In a funny twist of fate, they encountered commercial ab hunter Gary Johnson who, having had his swim fin chomped by a great white in the area just a few days prior, warned the boys about a lurking and toothy 17-foot beast. Being recreational divers, the boys figured Johnson’s story was a little more than a scare tactic meant to keep them away from an area usually fished only by professionals. “Yeah, he warned us,” recalled Rebstock, “but we were skeptical of it. He showed us a fin that he said was bit, but it looked perfect.”

The omens didn’t stop there. Just after running into Johnson, the trio came across a buoy floating with a “huge stainless steel hook and a big hunk of fish on it.” Presumably set to try and catch a very big fish, Rebstock said that the unusual fishing tactic gave more credit to Johnson’s warning. “After seeing that, I was like, ‘Okay, I’m not going diving today.'”

“With me in its mouth, the shark thrust me totally out of the water. I remember looking down on the boat.”

But in the end, a sun-soaked afternoon with dozens of abalone visible on the bottom from the boat proved to be too much of a temptation for Rebstock, and they wound up dropping anchor near some rocks just past the lighthouse at Point Conception. The first one in, Rebstock was treading water and waiting for his gear to be passed to him when he was bit. “I hadn’t been in the water for more than two minutes when all of a sudden the ocean just erupted underneath me,” remembered Rebstock. “With me in its mouth, the shark thrust me totally out of the water.
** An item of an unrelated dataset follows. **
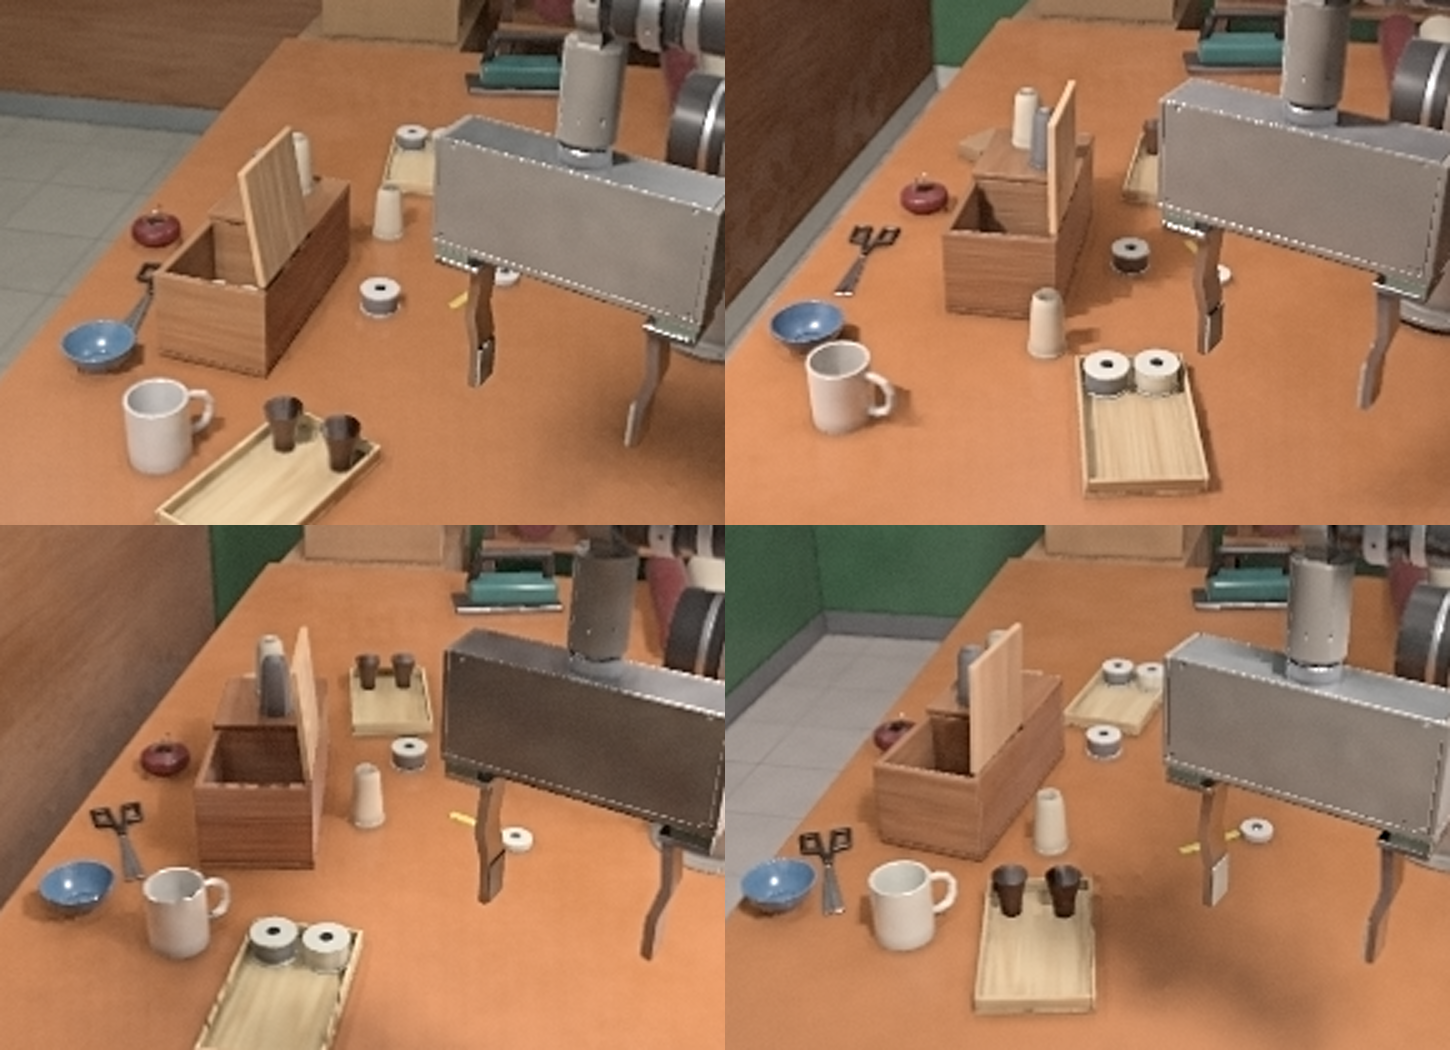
I remember looking down on the boat.”

Luckily for Rebstock, the great white released him in mid-air, basically dropping him back in the water right next to the safety of the boat. With literally one arm stroke, he was back on board and quickly headed for shore. Once on the beach and after cutting away his wetsuit, he was able to survey the damage. “It looked like meat hanging in a butcher shop when I looked down into it,” said Rebstock. His right thigh was cut open to the bone while his left leg had eight picture-perfect puncture wounds in an arc from his ankle to his knee. Using an old sweatshirt as a tourniquet, Rebstock waited more than an hour on the beach near Cojo reef for an ambulance to make the drive out from Lompoc (the help call was sent out with a short wave radio from a nearby oil facility). “I was lucky,” said Rebstock, “it was a gentle mouthing, really, for such a big thing like that.”
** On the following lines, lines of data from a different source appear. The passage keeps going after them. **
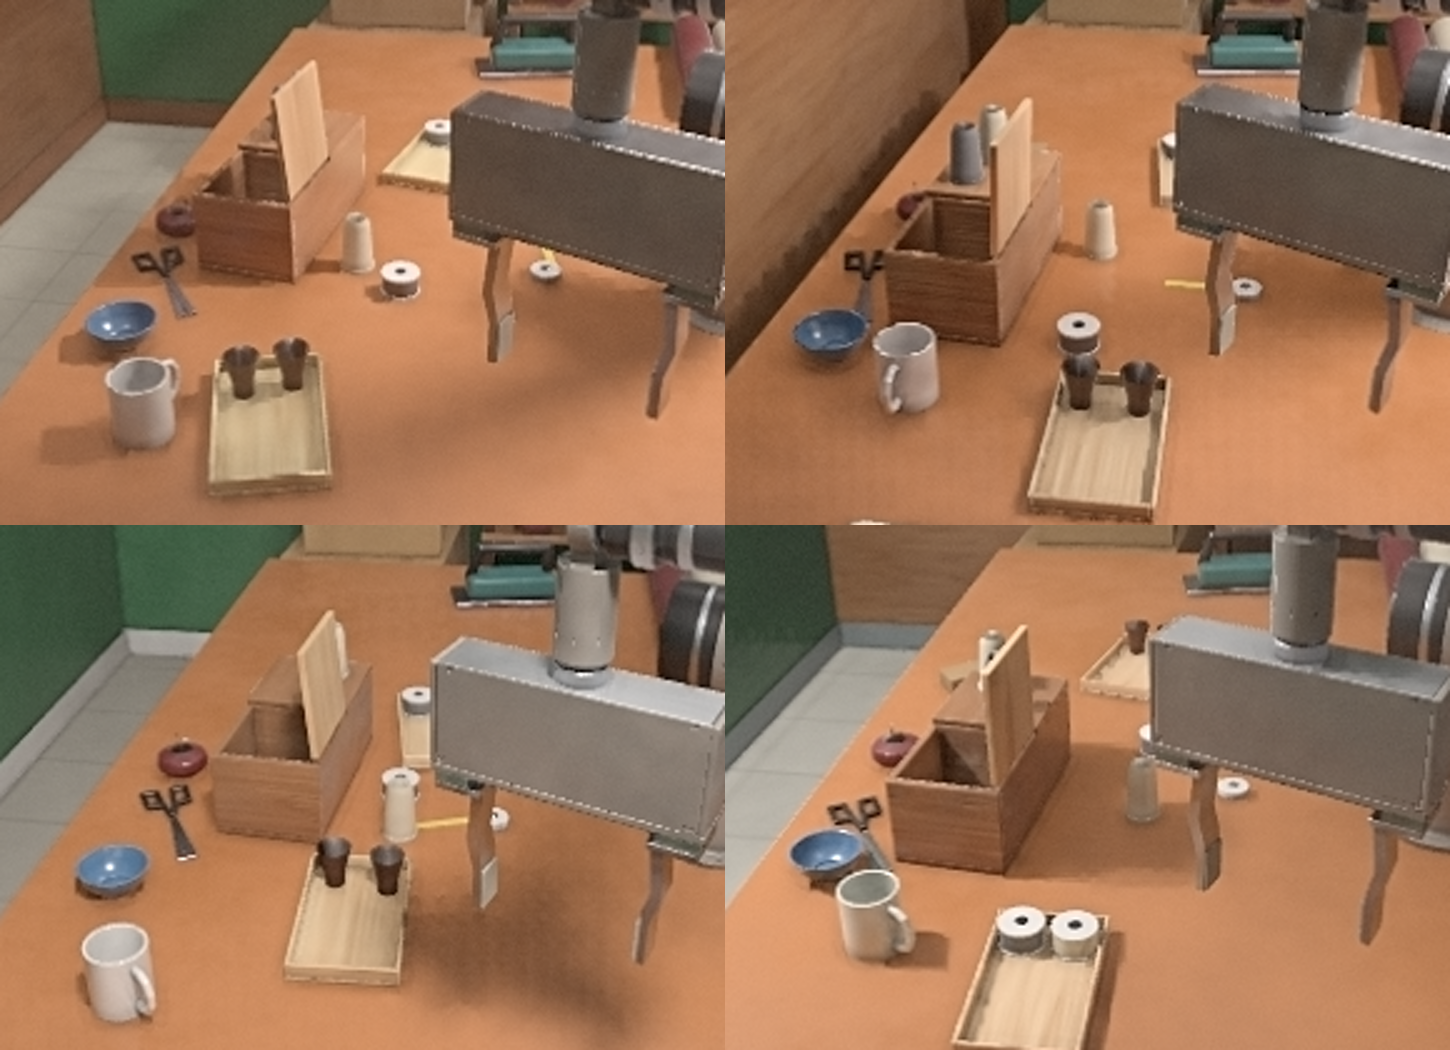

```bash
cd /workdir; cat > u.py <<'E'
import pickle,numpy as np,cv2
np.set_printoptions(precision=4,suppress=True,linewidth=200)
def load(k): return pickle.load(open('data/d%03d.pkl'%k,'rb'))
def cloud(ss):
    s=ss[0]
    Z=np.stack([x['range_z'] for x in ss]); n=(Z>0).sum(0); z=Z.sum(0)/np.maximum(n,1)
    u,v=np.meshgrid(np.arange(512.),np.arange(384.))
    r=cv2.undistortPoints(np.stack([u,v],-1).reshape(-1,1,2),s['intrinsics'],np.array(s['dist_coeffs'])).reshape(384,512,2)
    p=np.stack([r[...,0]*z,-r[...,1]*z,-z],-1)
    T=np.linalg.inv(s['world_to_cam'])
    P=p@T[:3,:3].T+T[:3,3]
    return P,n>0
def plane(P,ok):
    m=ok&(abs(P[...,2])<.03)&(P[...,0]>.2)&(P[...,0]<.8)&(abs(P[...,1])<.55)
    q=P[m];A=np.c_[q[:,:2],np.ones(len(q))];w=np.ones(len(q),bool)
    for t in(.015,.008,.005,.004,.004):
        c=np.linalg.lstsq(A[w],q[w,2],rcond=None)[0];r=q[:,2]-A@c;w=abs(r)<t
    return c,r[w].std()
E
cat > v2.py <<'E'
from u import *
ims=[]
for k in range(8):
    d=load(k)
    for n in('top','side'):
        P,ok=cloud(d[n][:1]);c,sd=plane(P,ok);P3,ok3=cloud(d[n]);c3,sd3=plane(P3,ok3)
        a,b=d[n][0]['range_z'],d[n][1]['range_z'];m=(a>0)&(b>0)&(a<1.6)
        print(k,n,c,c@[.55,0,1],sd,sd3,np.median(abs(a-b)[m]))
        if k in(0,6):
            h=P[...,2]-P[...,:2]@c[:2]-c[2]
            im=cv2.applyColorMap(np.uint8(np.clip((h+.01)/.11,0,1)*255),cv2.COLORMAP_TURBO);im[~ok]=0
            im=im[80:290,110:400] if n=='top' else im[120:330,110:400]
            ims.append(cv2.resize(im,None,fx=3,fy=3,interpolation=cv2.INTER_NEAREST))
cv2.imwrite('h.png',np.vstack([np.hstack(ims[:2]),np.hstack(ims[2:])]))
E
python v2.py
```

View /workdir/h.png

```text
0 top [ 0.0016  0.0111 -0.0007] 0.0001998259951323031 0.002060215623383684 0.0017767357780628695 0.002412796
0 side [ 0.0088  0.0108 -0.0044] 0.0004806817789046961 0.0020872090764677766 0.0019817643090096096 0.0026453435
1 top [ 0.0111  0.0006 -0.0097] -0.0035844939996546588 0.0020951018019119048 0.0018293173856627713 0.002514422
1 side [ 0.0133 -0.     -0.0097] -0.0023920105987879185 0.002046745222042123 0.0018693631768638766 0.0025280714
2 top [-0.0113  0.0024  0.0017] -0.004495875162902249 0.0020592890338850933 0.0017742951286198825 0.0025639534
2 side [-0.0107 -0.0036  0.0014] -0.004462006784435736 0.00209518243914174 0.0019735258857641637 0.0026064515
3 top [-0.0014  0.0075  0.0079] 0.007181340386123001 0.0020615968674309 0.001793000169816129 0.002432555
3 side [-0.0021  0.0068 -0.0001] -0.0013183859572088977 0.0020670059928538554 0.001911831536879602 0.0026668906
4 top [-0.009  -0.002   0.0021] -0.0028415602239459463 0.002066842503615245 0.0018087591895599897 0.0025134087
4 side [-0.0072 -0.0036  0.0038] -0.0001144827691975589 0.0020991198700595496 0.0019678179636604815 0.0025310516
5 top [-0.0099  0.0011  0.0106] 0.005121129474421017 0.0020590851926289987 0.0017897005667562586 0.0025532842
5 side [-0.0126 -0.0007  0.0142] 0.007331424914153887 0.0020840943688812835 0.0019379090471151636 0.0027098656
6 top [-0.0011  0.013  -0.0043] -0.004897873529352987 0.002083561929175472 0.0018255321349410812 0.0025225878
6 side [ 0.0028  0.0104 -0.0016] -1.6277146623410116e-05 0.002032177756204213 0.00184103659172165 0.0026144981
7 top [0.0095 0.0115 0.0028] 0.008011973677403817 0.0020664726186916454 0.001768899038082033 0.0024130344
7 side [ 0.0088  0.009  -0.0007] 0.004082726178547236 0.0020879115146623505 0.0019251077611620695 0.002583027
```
All stitched up, Rebstock was sent home to his apartment in Isla Vista that night-some of his wounds purposely left open to drain. While the life-threatening action was over, the drama had only just begun. Already in a frenzy about the box office smash Jaws, which opened mere days before Rebstock’s attack, the media gobbled up the real-life story of his great white encounter. “It was crazy. There were TV crews on my lawn when I woke up the next morning. Literally, I was front page news around the world,” said Rebstock with a laugh.